Sierra Leone happens to be a country that has been experiencing dreadful climate change effects in recent years. There are a plethora of state and non-state actors that do make varied, and unfortunately not too very successful attempts to mitigate the scourge of climate changes, especially in the provision of water services in the country.
As much as state authorities take primacy in making decisions to enhance the resilience of communities to harmful climate change hazards, ordinary citizens and other organized non-state actors too have been contributing significantly over the years in achieving the desired goal. It has been discovered that the inadequate, if not lack of harmonization of strategies and collaboration among the diverse state and non-state actors makes it daunting to efficiently checkmate the hazardous effects of climate changes in the country. Alarmingly, up to 30% of all Sierra Leonean schools are managed without running water.
Planning, including communication to combat unfavourable climate change effects to water services has been lopsided and disjointed, and so is the implementation of programmes at the community levels. Generally, referencing the AMCOW/WHO/JMP, 57% of the country’s population has access to safe drinking water. Despite serious efforts, Sierra Leone has not been successful in meeting its target to cut by 50% the segment of the population that goes without adequate sanitation and safe drinking water.
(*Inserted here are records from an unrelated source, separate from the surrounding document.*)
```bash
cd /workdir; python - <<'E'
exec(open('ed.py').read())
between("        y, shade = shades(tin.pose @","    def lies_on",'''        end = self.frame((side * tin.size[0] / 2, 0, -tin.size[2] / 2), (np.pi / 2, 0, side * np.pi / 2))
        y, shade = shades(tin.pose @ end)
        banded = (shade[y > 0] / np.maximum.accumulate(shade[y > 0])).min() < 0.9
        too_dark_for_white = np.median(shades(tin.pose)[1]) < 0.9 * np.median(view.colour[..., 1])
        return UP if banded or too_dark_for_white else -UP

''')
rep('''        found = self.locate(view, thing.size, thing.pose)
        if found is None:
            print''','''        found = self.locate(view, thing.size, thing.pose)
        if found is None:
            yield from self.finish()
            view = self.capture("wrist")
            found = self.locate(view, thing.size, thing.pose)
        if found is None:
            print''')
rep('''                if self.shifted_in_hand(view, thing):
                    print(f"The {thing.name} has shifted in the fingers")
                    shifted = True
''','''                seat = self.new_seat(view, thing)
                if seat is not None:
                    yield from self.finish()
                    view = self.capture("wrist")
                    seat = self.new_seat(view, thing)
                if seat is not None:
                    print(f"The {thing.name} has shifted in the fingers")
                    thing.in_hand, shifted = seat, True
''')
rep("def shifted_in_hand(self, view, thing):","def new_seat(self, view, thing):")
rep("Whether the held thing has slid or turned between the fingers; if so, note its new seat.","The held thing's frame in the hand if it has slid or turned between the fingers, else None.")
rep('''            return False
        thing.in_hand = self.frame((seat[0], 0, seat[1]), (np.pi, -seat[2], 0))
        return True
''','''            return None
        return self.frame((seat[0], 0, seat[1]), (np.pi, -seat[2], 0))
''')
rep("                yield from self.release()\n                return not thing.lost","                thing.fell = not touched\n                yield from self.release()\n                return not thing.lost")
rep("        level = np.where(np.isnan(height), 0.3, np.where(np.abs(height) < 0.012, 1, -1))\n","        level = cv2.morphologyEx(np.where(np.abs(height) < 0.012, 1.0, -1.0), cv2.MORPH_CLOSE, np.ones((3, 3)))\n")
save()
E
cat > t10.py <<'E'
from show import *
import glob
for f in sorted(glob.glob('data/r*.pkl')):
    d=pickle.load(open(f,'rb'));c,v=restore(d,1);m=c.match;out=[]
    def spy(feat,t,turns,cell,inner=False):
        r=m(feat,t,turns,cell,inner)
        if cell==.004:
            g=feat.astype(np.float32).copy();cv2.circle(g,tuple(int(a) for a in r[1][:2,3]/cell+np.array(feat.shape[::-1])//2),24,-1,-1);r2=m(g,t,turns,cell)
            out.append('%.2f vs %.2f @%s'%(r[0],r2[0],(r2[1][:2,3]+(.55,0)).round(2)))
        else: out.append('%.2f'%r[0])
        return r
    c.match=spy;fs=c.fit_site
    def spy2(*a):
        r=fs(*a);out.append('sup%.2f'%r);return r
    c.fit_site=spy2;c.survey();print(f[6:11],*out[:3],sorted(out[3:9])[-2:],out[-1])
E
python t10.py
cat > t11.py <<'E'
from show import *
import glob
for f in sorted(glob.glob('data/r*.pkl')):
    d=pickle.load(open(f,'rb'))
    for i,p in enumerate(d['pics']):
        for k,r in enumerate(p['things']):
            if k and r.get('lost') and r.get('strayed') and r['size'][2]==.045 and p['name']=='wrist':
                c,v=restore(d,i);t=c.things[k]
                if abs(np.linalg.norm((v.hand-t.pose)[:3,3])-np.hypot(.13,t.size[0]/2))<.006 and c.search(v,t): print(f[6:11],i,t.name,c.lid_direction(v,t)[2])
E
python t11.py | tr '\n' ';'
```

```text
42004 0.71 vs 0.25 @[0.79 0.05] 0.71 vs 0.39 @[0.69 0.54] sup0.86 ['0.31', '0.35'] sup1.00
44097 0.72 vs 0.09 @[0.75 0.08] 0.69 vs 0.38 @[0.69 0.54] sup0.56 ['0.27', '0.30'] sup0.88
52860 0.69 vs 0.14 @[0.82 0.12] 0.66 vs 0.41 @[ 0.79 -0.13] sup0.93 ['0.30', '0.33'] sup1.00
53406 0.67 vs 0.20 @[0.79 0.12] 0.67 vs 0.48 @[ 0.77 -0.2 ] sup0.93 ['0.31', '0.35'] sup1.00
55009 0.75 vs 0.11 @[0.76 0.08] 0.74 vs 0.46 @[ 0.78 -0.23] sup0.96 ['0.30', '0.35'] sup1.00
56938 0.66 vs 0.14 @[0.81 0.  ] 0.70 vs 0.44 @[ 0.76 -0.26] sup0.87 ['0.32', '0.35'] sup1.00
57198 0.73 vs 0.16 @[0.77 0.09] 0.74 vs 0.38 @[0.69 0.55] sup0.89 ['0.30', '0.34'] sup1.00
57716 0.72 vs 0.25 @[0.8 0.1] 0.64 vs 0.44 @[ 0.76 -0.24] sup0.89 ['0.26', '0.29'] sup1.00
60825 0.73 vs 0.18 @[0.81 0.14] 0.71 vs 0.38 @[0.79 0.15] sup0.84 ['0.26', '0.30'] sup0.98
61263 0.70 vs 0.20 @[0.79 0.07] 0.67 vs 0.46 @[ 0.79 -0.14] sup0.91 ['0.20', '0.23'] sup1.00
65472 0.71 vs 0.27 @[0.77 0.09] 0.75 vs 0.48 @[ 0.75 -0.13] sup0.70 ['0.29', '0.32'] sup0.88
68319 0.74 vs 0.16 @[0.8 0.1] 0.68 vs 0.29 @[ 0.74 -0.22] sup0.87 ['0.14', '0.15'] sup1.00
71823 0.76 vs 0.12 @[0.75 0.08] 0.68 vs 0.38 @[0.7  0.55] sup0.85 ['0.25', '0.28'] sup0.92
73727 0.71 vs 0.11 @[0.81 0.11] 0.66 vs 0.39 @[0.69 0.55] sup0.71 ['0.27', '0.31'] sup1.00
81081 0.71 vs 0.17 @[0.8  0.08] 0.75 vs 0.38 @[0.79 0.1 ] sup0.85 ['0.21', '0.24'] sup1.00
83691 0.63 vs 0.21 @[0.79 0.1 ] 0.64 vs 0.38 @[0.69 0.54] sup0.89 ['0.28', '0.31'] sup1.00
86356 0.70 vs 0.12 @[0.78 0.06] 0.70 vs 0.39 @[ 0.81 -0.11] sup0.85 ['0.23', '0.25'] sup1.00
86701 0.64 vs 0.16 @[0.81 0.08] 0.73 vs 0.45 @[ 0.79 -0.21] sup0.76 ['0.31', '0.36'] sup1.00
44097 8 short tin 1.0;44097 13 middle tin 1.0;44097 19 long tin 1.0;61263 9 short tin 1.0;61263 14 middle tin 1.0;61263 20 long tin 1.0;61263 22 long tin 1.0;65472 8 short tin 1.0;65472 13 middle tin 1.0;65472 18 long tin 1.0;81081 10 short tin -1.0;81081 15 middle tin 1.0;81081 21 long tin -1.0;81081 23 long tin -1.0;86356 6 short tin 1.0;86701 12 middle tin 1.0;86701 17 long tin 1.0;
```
To further show the density of the water crisis, in a study undertaken by WASH-Net, Ministry of Water Resources, Freetown WASH Consortium and Guma Valley Water Company, of a total of 19 water catchment areas explored, all have been defiled/poached by citizens for cultivation and construction purposes. It gets frightening to realise that 79% of these water catchment areas have dried up; 59% have been lost to construction of houses, cultivation, and timber logging; The Water Sanitation and Hygiene Network (WASH-Net) 2014 report records that an alarming 14% of all children who die under five years is as a consequence of water related diseases like diarrhea.
This project strives to hone the capacities of the various state and non-state actors on what is practically required to do to stem the bad effects of climate changes to water services provision, and to also foster synergies and healthy information sharing and cooperation amongst them to achieve the objectives of the project. The relevant climate change and water services state and non-state institutions would be strengthened; the full awareness of all the actors raised on adaptive climate change measures; and a better working relationships forged – all with the intention of putting the effects of climate change to water services provisions in check.